Thursday, January 8, 2009

Ignorance Drives Fear In New Guinea (Just Like In The U.S.)

A woman in rural Papua, New Guinea was bound and gagged, tied to a log and set ablaze on a pile of tires this week, possibly because villagers suspected her of being a witch, police were quoted in reports of the incident.

Her death adds to a growing list of men and women who have been accused of sorcery and then tortured or killed in the South Pacific island nation, where traditional beliefs hold sway in many regions.

The victims are often scapegoats for someone else's unexplained death, and bands of tribesmen collude to mete out justice to them for their supposed magical powers, police said.

"We have had difficulties in a number of previous incidents convincing people to come forward with information," said Simon Kauba, assistant commissioner of police and commander of the Highlands region, where the killing occurred.

The country's Post-Courier newspaper has reported that more than 50 people were killed in two Highlands provinces last year for allegedly practicing sorcery.

In a well-publicized case last year, a pregnant woman gave birth to a baby girl while struggling to free herself from a tree. Villagers had dragged the woman from her house and hung her from the tree, accusing her of sorcery after her neighbor suddenly died. Luckily, she and the baby survived.

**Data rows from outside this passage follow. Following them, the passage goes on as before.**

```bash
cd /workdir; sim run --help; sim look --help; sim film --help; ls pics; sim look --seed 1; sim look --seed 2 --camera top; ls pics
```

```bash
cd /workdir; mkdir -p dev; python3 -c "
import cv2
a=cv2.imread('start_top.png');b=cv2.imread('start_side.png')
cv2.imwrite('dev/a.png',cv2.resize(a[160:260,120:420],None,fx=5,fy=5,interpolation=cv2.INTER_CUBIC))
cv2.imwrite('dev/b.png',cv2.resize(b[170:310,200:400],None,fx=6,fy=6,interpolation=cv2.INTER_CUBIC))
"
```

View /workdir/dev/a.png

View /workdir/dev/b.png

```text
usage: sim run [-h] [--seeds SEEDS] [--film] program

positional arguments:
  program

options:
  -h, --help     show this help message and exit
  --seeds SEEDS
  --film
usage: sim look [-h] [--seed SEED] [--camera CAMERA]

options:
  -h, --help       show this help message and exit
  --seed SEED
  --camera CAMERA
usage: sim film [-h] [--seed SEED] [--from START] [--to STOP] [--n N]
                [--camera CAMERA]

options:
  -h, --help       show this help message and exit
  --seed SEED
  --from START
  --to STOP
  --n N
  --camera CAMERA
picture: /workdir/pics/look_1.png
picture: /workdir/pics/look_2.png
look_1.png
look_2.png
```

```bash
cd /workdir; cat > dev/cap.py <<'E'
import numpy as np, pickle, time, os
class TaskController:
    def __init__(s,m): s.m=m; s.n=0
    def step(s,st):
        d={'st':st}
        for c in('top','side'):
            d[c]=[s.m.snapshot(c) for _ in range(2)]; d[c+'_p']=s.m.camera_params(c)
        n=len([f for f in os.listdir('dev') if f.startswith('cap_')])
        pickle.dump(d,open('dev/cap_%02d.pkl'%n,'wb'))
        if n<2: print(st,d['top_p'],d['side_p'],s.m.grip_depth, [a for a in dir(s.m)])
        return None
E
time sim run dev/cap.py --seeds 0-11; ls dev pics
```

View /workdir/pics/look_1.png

Unfortunately, the killing of witches, or sangumas, is not a new phenomenon in rural areas of the country. Emory University anthropology professor Bruce Knauft, who lived in a village in the western province of Papua New Guinea in the early 1980s, traced family histories for 42 years and found that one in three adult deaths were homicides -- "the bulk of these being collective killings of suspected sorcerers," he wrote in his book, "From Primitive to Post-colonial in Melanesia and Anthropology."